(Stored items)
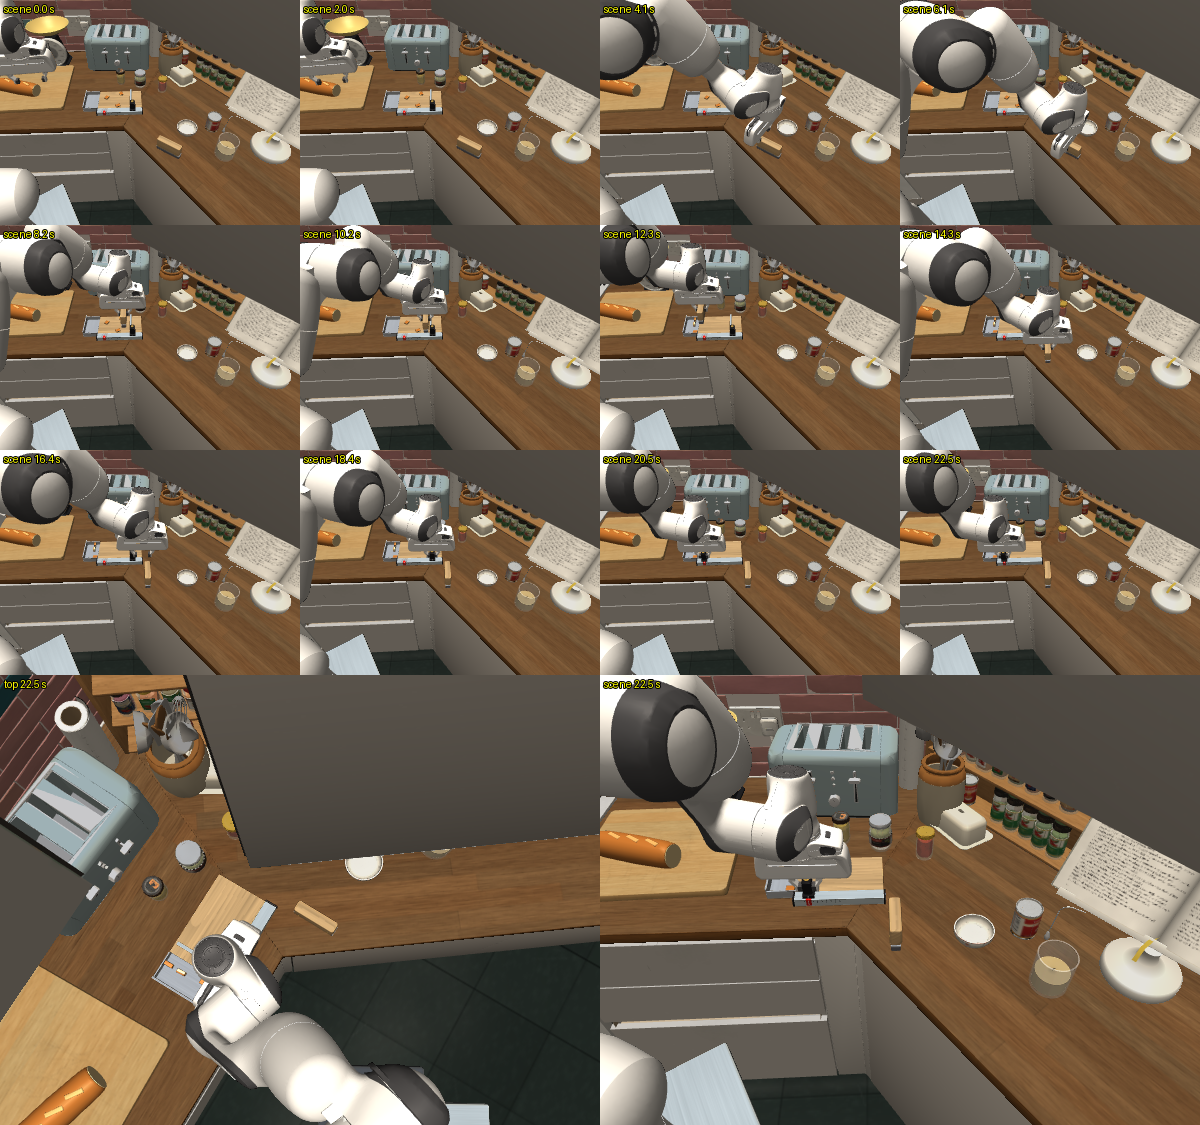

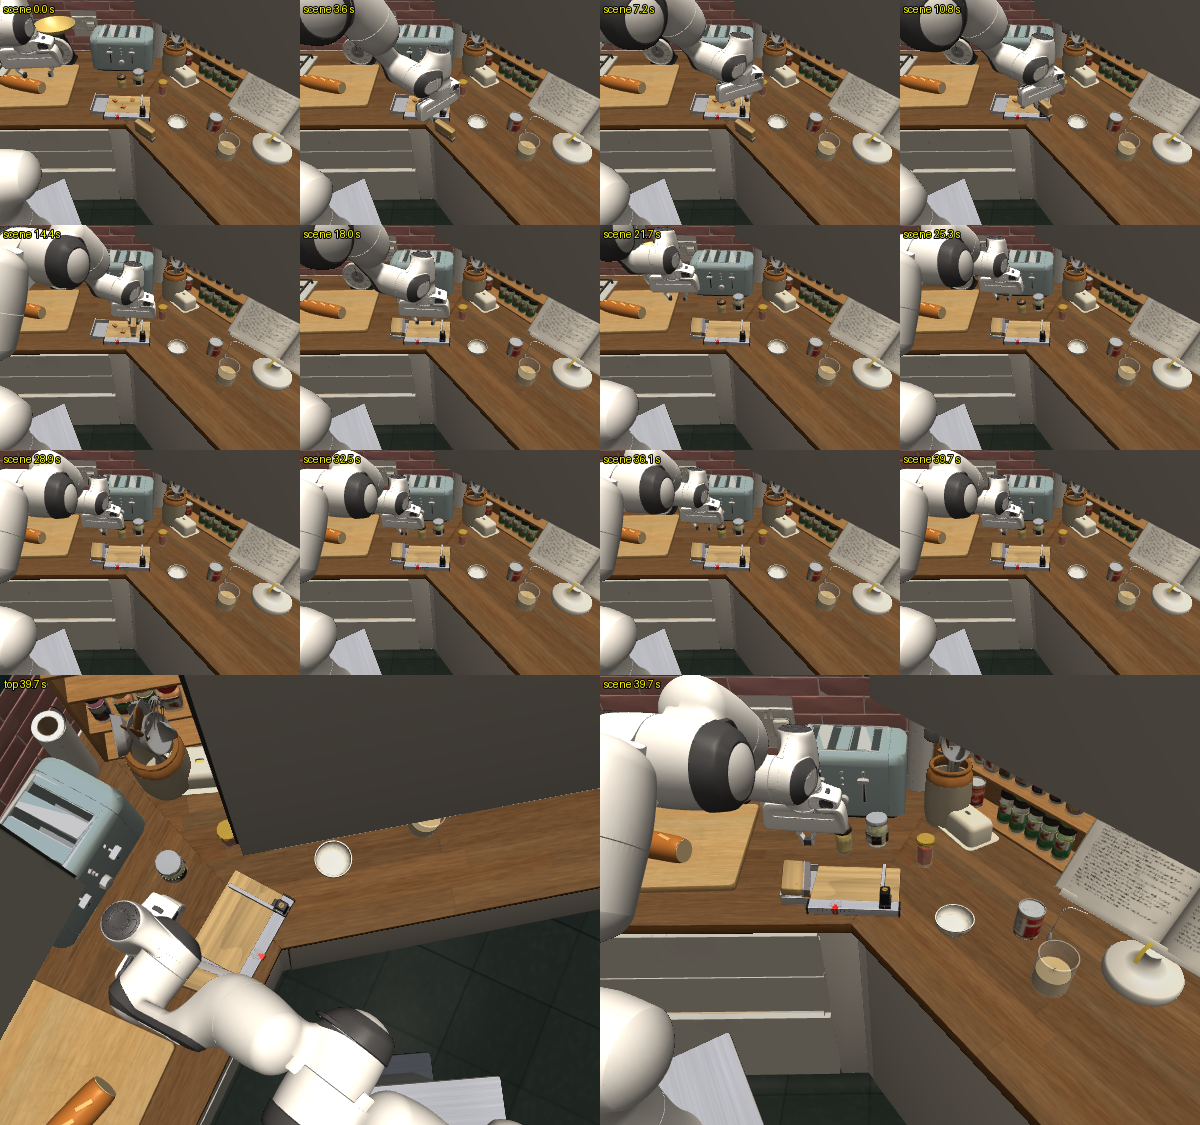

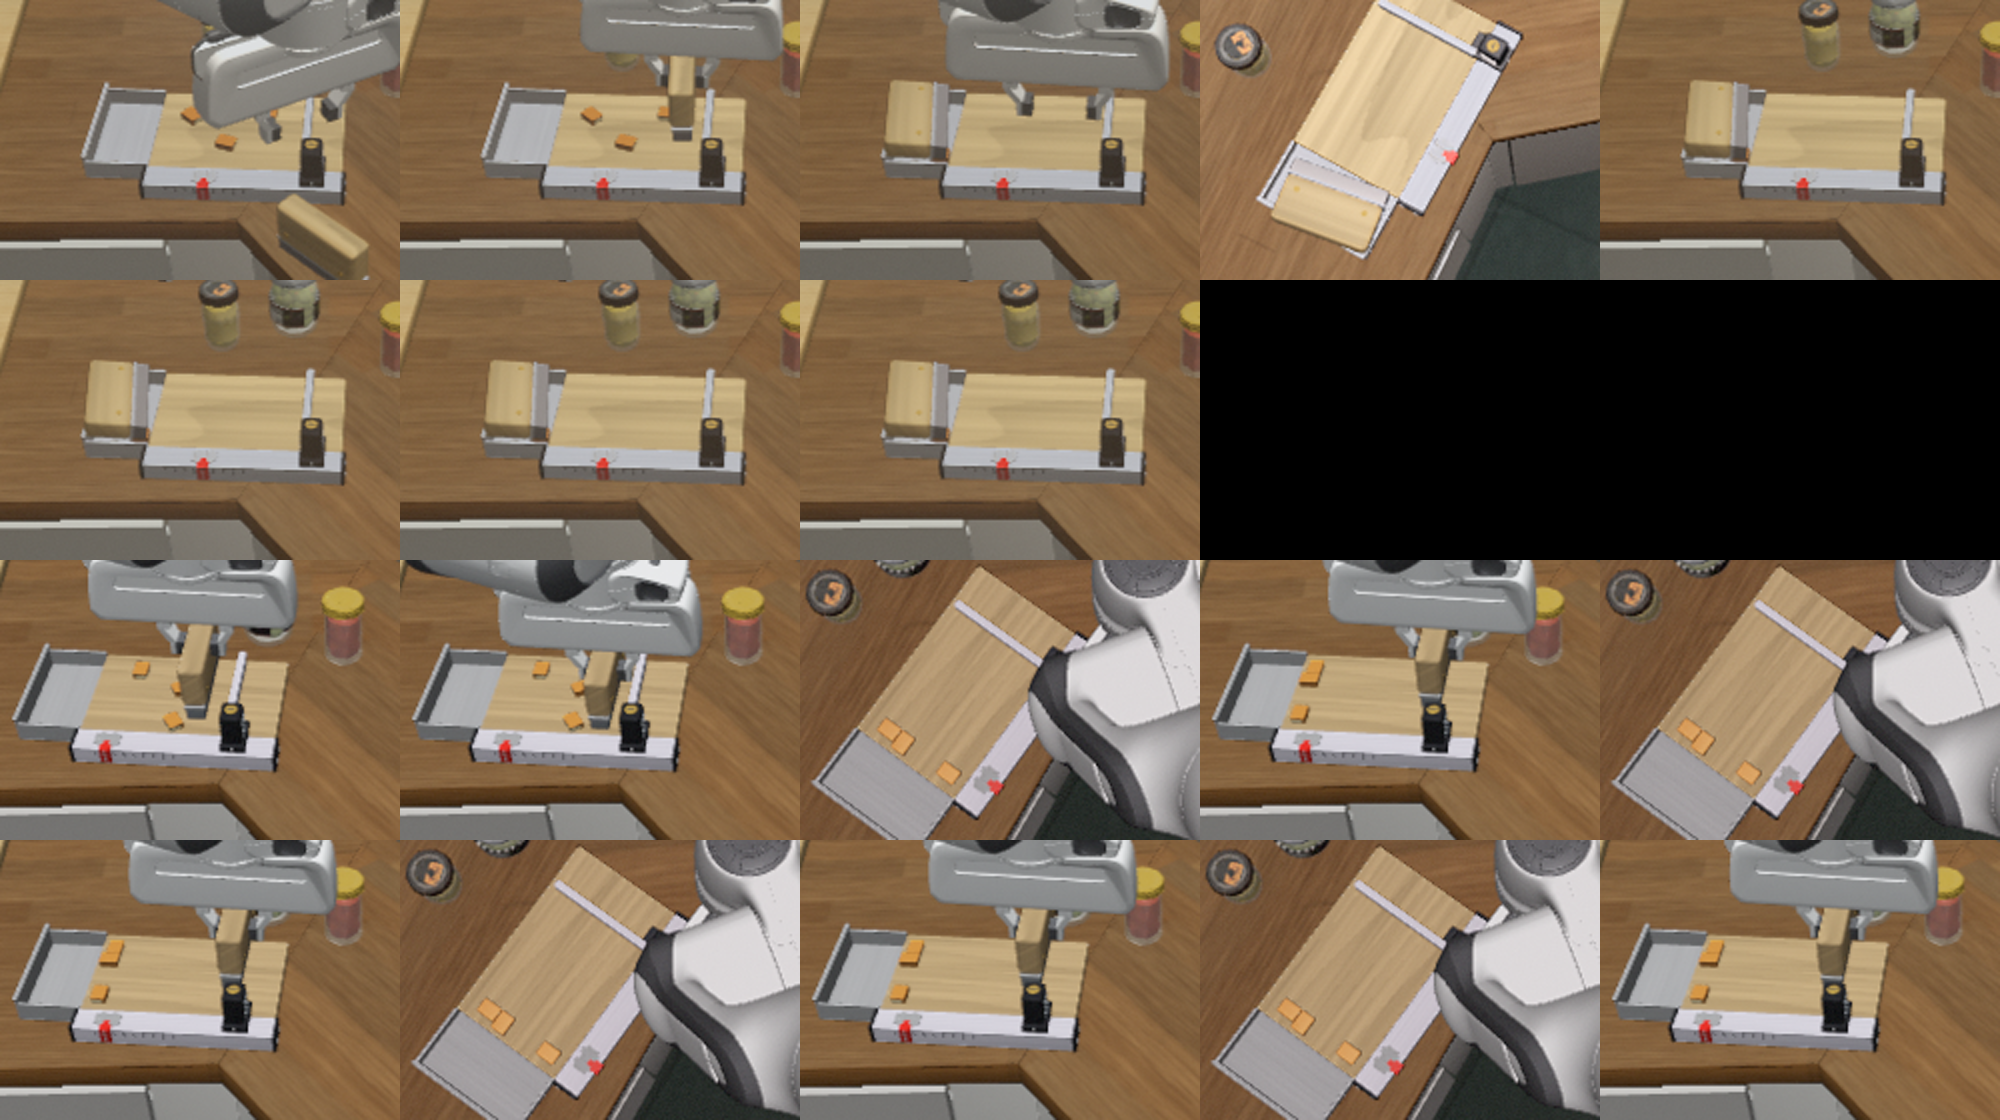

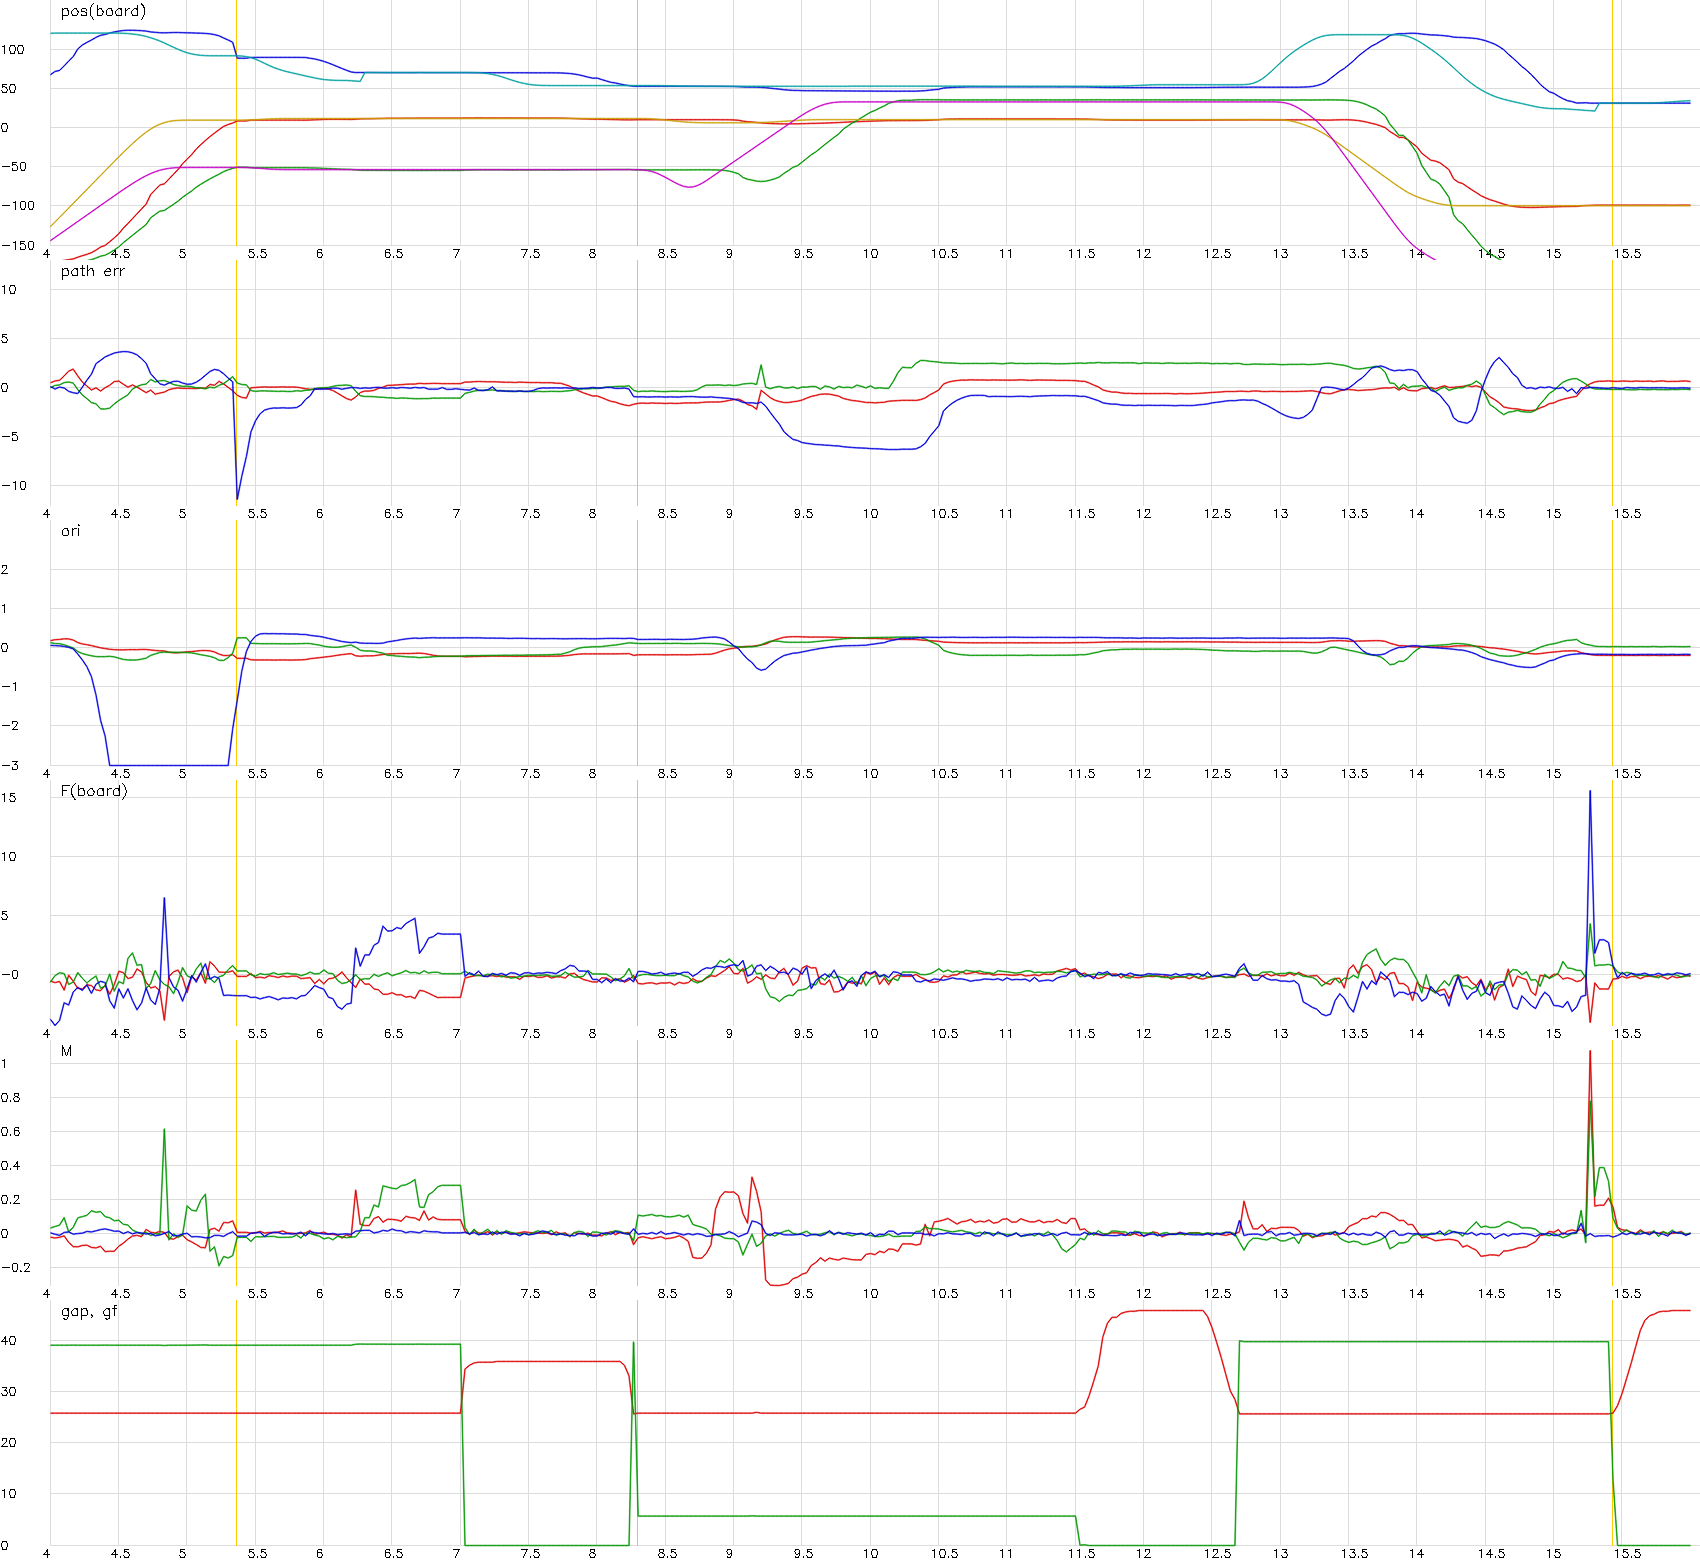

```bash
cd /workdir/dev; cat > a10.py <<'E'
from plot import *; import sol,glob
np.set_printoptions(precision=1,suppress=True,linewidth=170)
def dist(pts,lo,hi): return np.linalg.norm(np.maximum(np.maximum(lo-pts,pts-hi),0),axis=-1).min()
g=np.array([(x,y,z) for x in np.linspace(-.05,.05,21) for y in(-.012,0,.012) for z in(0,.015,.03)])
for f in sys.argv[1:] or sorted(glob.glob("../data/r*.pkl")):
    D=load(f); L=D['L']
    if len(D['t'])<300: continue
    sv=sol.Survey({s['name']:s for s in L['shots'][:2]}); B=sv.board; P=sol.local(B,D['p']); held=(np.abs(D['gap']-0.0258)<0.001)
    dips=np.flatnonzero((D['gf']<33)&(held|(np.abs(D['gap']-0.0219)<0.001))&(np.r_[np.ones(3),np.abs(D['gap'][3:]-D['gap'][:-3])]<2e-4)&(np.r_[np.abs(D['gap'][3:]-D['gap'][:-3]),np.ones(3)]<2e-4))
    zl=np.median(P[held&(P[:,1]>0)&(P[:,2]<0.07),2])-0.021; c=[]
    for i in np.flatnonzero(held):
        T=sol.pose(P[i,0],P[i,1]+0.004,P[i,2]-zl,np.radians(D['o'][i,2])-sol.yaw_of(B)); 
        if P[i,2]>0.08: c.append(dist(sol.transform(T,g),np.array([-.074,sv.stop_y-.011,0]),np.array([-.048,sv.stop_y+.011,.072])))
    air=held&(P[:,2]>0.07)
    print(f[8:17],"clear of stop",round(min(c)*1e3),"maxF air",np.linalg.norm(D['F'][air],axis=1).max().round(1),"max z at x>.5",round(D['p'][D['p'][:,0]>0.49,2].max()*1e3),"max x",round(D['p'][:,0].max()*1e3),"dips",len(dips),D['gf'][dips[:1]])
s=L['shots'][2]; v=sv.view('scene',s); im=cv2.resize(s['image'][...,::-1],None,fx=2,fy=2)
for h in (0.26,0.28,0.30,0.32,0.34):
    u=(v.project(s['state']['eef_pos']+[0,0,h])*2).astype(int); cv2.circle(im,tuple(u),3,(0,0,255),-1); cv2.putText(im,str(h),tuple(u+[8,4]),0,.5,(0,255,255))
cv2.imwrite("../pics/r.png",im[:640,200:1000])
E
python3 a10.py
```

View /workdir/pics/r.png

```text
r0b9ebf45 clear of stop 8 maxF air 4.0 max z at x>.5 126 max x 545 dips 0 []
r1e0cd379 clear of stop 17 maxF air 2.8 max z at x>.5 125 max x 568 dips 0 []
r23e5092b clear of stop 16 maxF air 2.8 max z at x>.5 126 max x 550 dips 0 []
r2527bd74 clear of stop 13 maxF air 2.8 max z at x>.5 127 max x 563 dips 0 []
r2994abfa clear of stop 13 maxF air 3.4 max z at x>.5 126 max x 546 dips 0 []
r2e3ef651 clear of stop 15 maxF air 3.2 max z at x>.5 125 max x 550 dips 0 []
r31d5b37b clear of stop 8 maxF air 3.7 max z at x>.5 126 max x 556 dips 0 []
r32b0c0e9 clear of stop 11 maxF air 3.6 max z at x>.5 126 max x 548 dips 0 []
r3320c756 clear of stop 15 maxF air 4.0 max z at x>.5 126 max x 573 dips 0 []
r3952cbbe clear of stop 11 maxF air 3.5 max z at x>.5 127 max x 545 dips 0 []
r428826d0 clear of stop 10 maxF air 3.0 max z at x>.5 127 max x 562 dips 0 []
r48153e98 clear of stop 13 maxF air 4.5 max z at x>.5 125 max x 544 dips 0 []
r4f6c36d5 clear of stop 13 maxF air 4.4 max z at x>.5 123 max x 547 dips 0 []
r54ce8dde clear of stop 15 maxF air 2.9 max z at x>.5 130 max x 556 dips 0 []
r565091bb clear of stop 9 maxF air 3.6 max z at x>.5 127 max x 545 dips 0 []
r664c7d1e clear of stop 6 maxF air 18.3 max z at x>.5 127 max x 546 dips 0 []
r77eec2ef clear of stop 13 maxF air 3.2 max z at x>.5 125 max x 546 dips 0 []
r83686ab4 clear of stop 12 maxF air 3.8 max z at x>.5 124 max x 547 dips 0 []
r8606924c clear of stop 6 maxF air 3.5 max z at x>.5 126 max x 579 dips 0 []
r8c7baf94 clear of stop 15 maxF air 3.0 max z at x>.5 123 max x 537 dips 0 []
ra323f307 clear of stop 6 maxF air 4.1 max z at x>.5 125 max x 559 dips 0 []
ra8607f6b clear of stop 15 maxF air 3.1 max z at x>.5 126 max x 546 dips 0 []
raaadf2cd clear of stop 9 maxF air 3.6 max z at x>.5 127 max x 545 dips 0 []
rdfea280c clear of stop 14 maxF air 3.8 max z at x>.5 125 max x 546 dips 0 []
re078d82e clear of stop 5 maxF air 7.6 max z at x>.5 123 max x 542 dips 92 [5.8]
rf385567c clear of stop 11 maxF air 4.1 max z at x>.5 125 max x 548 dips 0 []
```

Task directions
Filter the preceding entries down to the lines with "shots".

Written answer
    sv=sol.Survey({s['name']:s for s in L['shots'][:2]}); B=sv.board; P=sol.local(B,D['p']); held=(np.abs(D['gap']-0.0258)<0.001)
s=L['shots'][2]; v=sv.view('scene',s); im=cv2.resize(s['image'][...,::-1],None,fx=2,fy=2)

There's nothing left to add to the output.